Barth is certainly to be complimented on his fresh attempt to portray the Spirit’s transcendence in the midst of modern reductionism. It is questionable, however, that this authority is indeed immanent, in that Barth seems to reduce the Spirit’s work to a merely noetic function, “pointing back to its role in the Trinity rather than forward to its work in the world.”156 Barth, as a result, seems reluctant to grant the Spirit a firm place in the “pattern of authority.” His tendency to blur the distinction between Spirit and Word makes the truth of the Bible seem dependent on encountering or hearing the Spirit’s voice speaking through it, and makes the Word seem as transcendent as Barth’s portrayal of the Spirit.157 The Spirit is granted a functional authority (to cause the Word to function as revelation for today) rather than a veracious authority (to inspire an historical, authoritative Word).
Unlike Barth, Henry refuses to make the authority and infallibility of Scripture conditioned on human response. Though Barth denounced bibliolatry and professed to exalt the Spirit, Henry accuses Barth’s “functional reinterpretation of inspiration” of promoting a “broken biblicism” in that Barth wants to “detach discussion of the doctrine [of inspiration] from any correlation of it with a cognitively valid and infallible text.”158 While Henry coincides closely with Barth’s emphasis on the Spirit’s sovereignty in relation to the Word of God, Henry also finds in the Spirit a veracious authority to inspire the historical Word.
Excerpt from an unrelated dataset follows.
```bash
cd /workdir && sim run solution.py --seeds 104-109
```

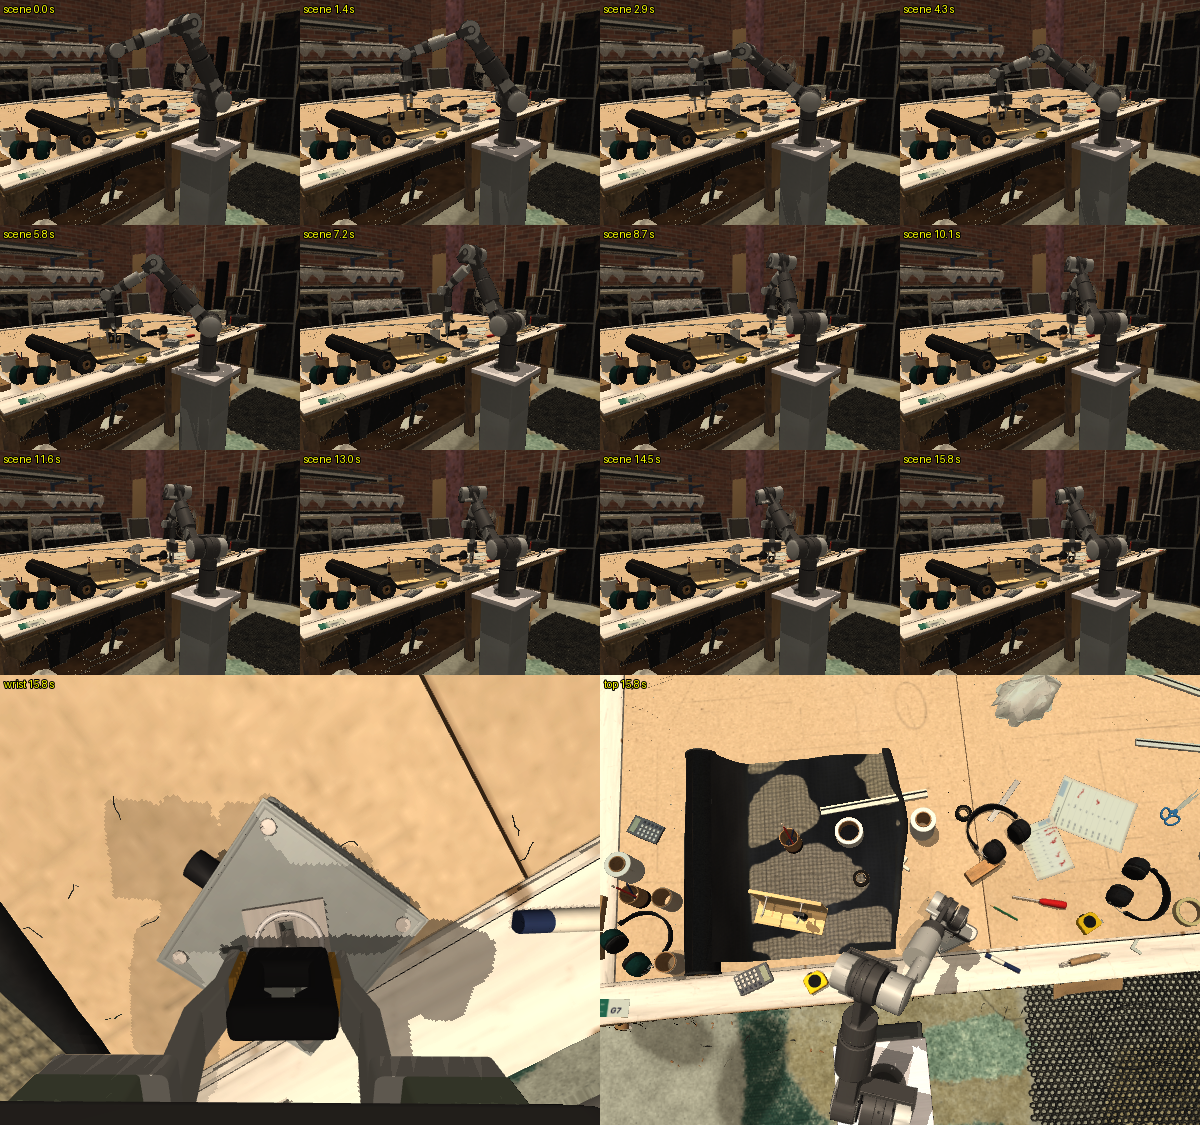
The transcendent Spirit of God therefore remains no less active in the relation to the authority and the interpretation of Scripture than in its original inspiration. Prophetic-apostolic inspiration stands in the larger context of the whole process of divine relation involving the communication activity of the Spirit of God.159
Henry, however, seems to have reduced the Spirit’s authority to the authority of the Word of God. Henry is typical of “modern” evangelical theologians who tend to bypass the discussion of theological method—and the Spirit’s place in that discussion—and move directly to the task of constructing theological systems (as though the process of moving from the ancient biblical text to the contemporary affirmation of doctrine and theology was self-evident). According to Grenz and Franke,
Although [evangelical systematics] are written from a variety of different theological perspectives (Reformed, Wesleyan, Baptist, dispensationalist, charismatic, etc.) and arrive at strikingly different conclusions about issues of central importance in theology, on the question of method they are remarkably similar. For the most part these evangelical systematic theologies make use of a decidedly rationalist approach to theological method.160
Such an approach seems to look back to Charles Hodge, who derived his “propositional” approach from post-reformation Protestant orthodoxy and its rationalism. The Protestant reaction to the counter-reformation led second-generation reformers to adopt the methods of their adversaries, in essence trying to “prove the authority of the Bible using the same Aristotelian-Thomistic arguments which Roman Catholics used to prove the authority of the Church.”161 Thus, a significant shift in theological method occurred from the neo-platonic Augustinianism of Luther and Calvin to the neo-aristotelian-thomistism of their immediate followers—a shift that obviously led to a de-emphasis on the Spirit’s witness.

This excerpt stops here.